What excites me is that there's been a blooming of new and emerging writers coming forth with stories to tell that may be atypical to non-Indigenous readers in that they move beyond the scope of expectation (the residential school narrative or idyllic portraits of Indigeneity). There are eight wonderful 2SQT self-identified writers in my edited anthology: Kai Minosh Pyle, jaye simpson, Nathan Adler, Adam Garnet Jones, Nazbah Tom, Mari Kurisato, Darcie Little Badger, and Gabriel Castilloux Calderon, all of whom I cannot praise and recommend enough. Outside of that there is the incomparable work of Arielle Twist, Billy-Ray Belcourt, Gregory Scofield, Brandi Bird, and Tyler Pennock (to name but a few).
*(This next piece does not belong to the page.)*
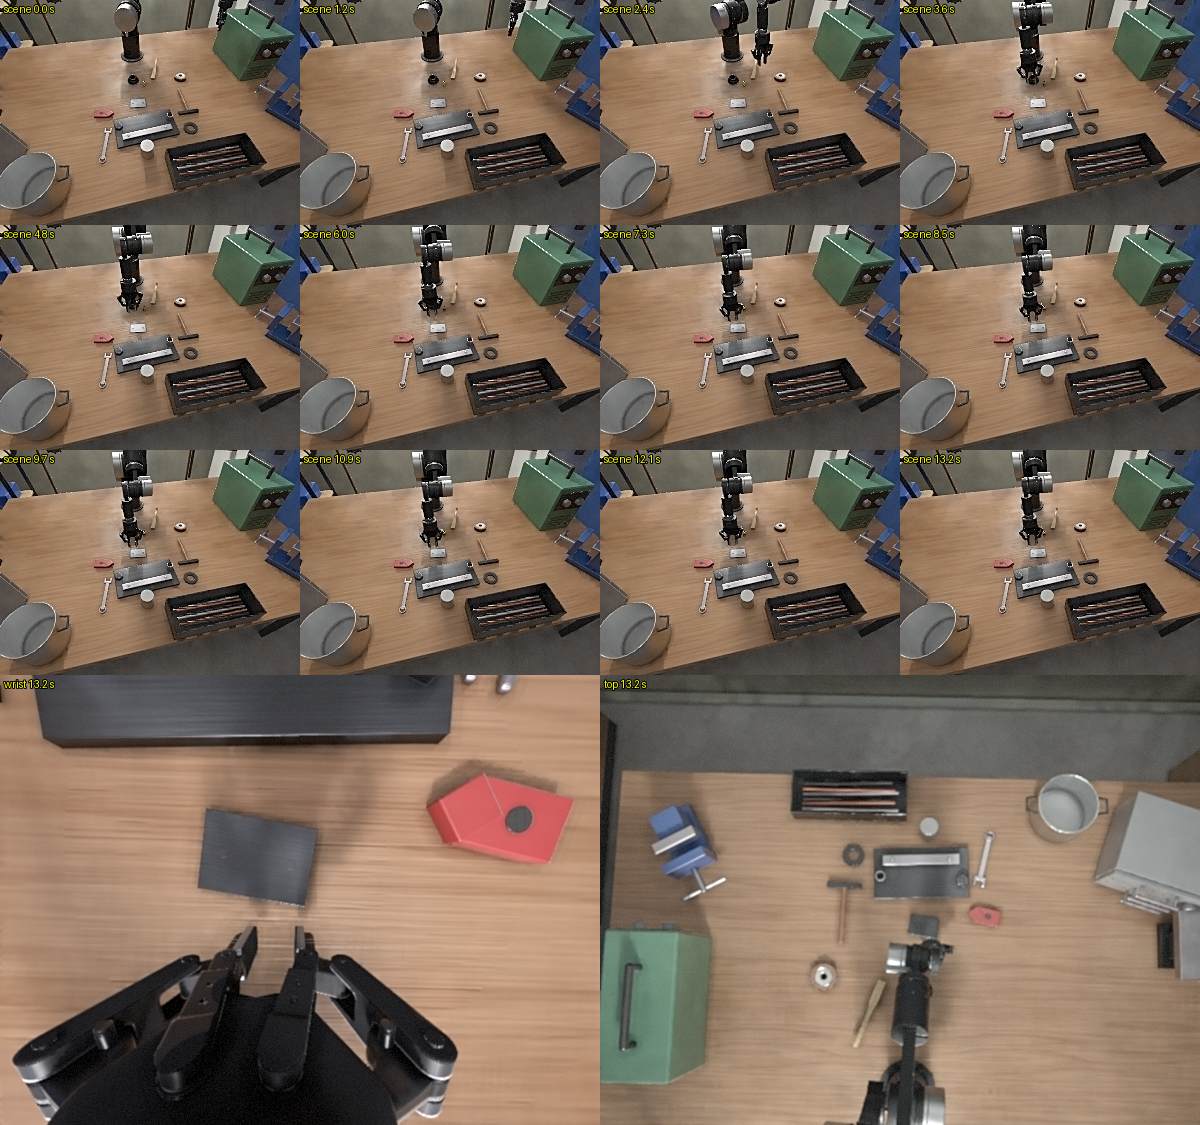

What do you feel remains one of the most pressing issues in terms of how this country's mainstream media treats Indigenous queer stories and artists? And conversely, what is something that has felt really hopeful about that in the past few years?
The most pressing issue I have noticed is a type of literary voyeurism, in that many folks, especially non-Indigenous, read these works of fiction and creative ingenuity as memoir or boudoir, as if the book is a confessional booth or autofiction. A persona is not necessarily a person, even if their identities mirror. Subsequently I would advise that we all treat these writers — BIPOC writers largely included too — with care so as not to consume a body as we can a book. Behind the pages, paper or pixel, are people who deserve kindness, ethical inquisitions (i.e. don't trauma-mine for personal histories), and support (even if you don't care for the book, a story is a gift, treat it as such).
What gives me brazen hope, though, is the sheer shifting of gravitational forces in this industry we call CanLit in that queer, BIPOC, and trans narratives have made space, taken space for themselves in this machination as a legitimate and powerful force of oration beyond simply pulp or genre work — works that span generations, young and elder, intersections, space and place, and most importantly, voice. I believe what's to come is a miracle in the making.
Joshua Whitehead's novel Jonny Appleseed will be championed by actor and filmmaker Devery Jacobs during the 20th edition of Canada Reads, which takes place March 8-11 on CBC.